The Schuylers all remained in Hampstead the winter after Gertie’s marriage, and our little town was the pleasanter and gayer for it. Only one sad thing occurred,—and that, the death of poor Tom, which took place about Christmas time, when we were hanging our garlands of evergreens in the church and making ready for our annual festival. I was sitting by Gertie working upon the same wreath, when the news was brought to us, and I saw the tears, which came with a rush to her eyes, and knew she was thinking of the hopeless love which had, no doubt, shortened poor Tom’s life.
“Tell Gertie,” he said to his sister, when the death-sweat was on his brow, and his utterance was thick and indistinct; “tell Gertie I loved her till the last, and blessed her with my dying breath, for she helped make me a man. But for her I should fill a drunkard’s grave and meet a drunkard’s doom. She warned me of my peril; she led me back from the brink of ruin; and if I am saved, as I hope to be, I shall be a star in her crown of glory, as the sinner whom she converted from his evil ways. Heaven bless her, and Godfrey, too; they are worthy of each other.”

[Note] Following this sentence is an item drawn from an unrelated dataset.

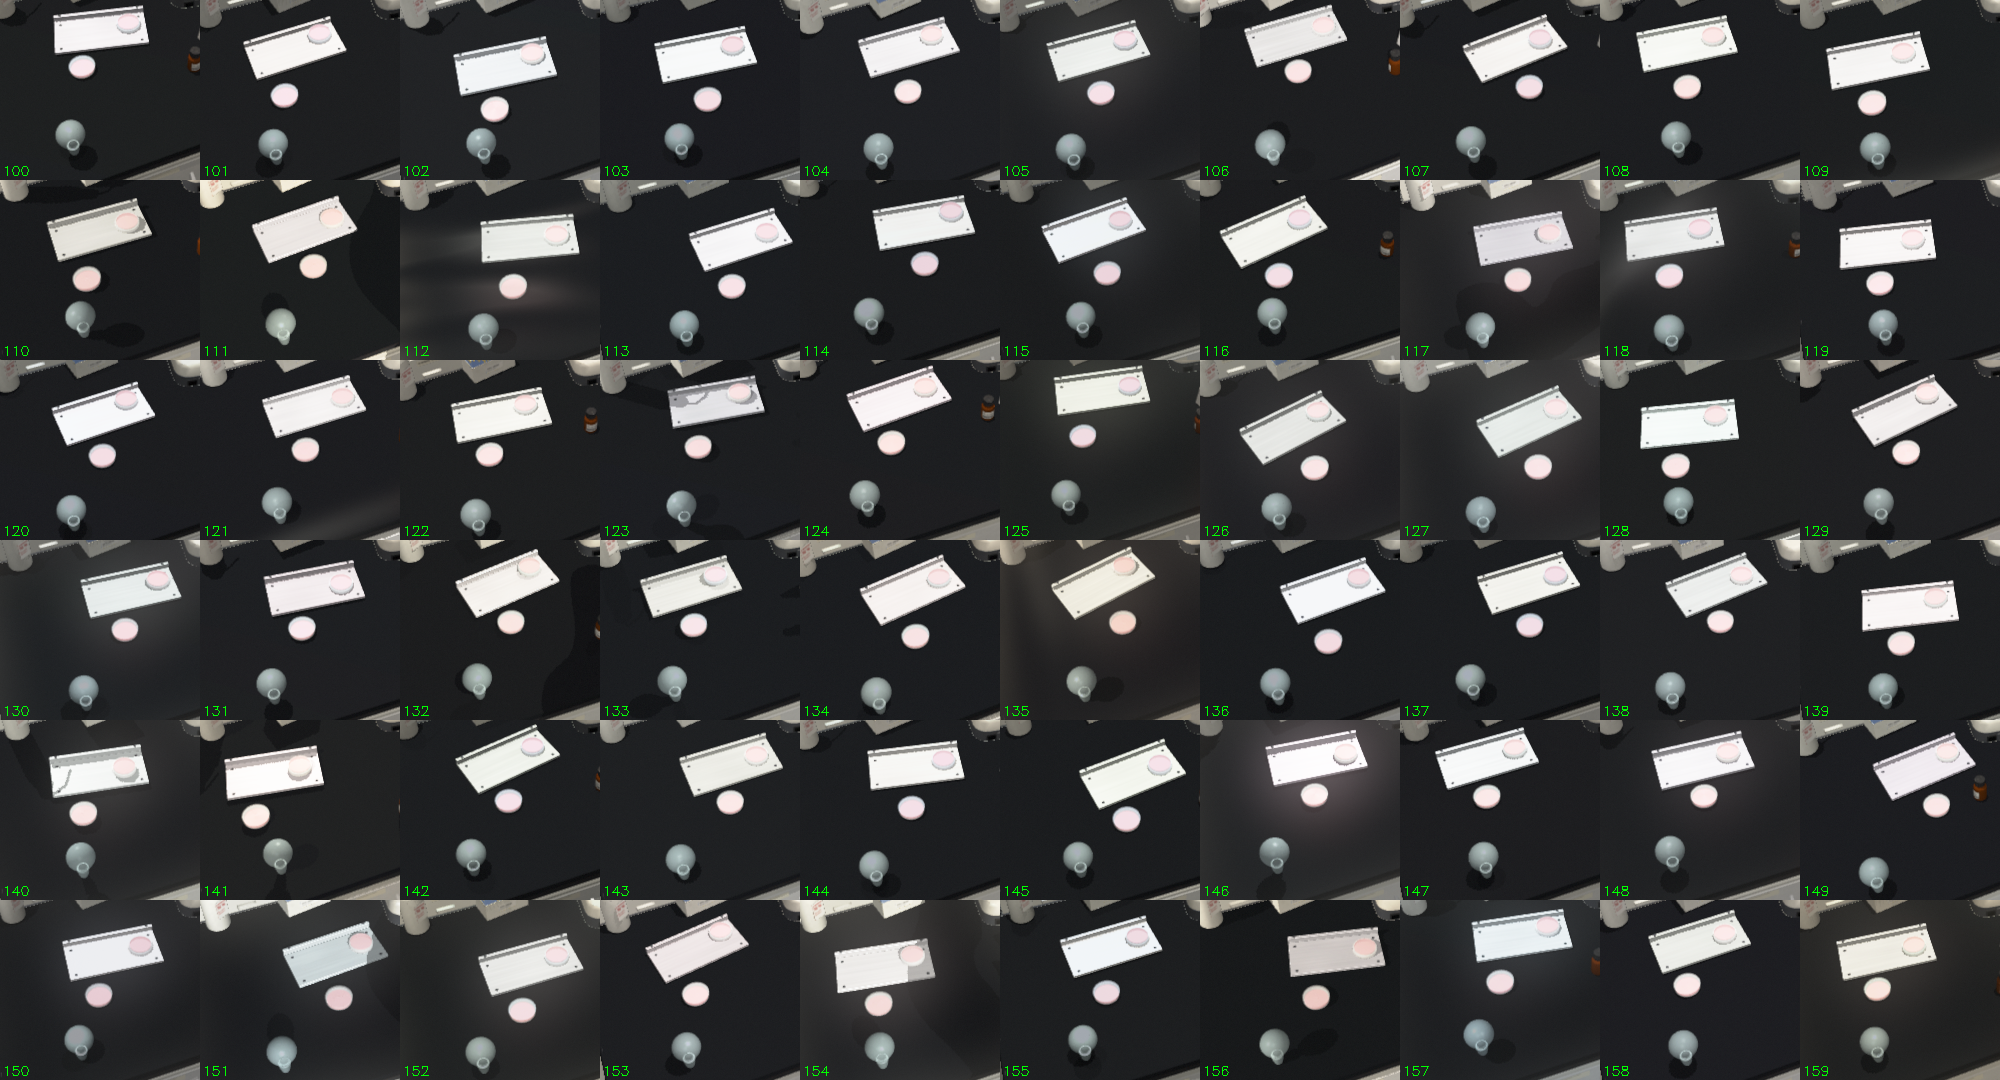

These were Tom’s last words, and Gertie cried as if her heart would break when Rosamond repeated them to her the week after Tom’s funeral when she came to say good-by. They were going away from the Ridge House, Rosamond said, and the place was for sale. She wished Godfrey would buy it; she would rather see him and Gertie there than strangers, who had never known or cared for her and her mother.
The idea of a home of her own was a pleasant one to Gertie, and a few days after Godfrey rode up to the Ridge to confer with Mrs. Barton. But another had been before him and bought the place, and some time in February was to take possession.
Godfrey’s horse never galloped a distance of two miles and a half more swiftly than on that day when his rider was charged with so important news.
“Gertie, Gertie, I say, where are you? Look here!” he exclaimed, as he bolted into the room where she was sitting. “Guess how the rector proposes to keep Lent! What cross is he going to bear!”
Gertie could only look at him in surprise, while he went on:
“He has bought the Ridge House, and is going to take a wife, just before Ash-Wednesday! Think of Alice Creighton running a sewing society and having a church sociable!”
It was as Godfrey said, Alice was to be Rev. Mrs. Marks, and live at the Ridge House, which her money bought, and the fitting up of which she came to superintend a few days after the story was out. She had written to me asking permission to stop with us while she remained in Hampstead, and I was expecting the little lady, when both Gertie and Godfrey interfered, and begged so hard for her to stop with them that she yielded to their entreaties and went to Schuyler Hill, where Godfrey nearly teased her life out of her, and was far more attentive to her than he had been during the short period of his engagement. Even Mr. Marks himself was scarcely more interested than Godfrey in the house, which Alice furnished in accordance with her own extravagant notions.
“It was not as if she was poor and dependent upon her husband’s salary,” she said, and so she made a little palace of a home for her future lord, who assented to whatever she suggested, and seemed so excited and absent-minded after she was gone, that we were glad when toward the last of February a young student from New York came up to officiate at St. Luke’s while the rector took a short vacation.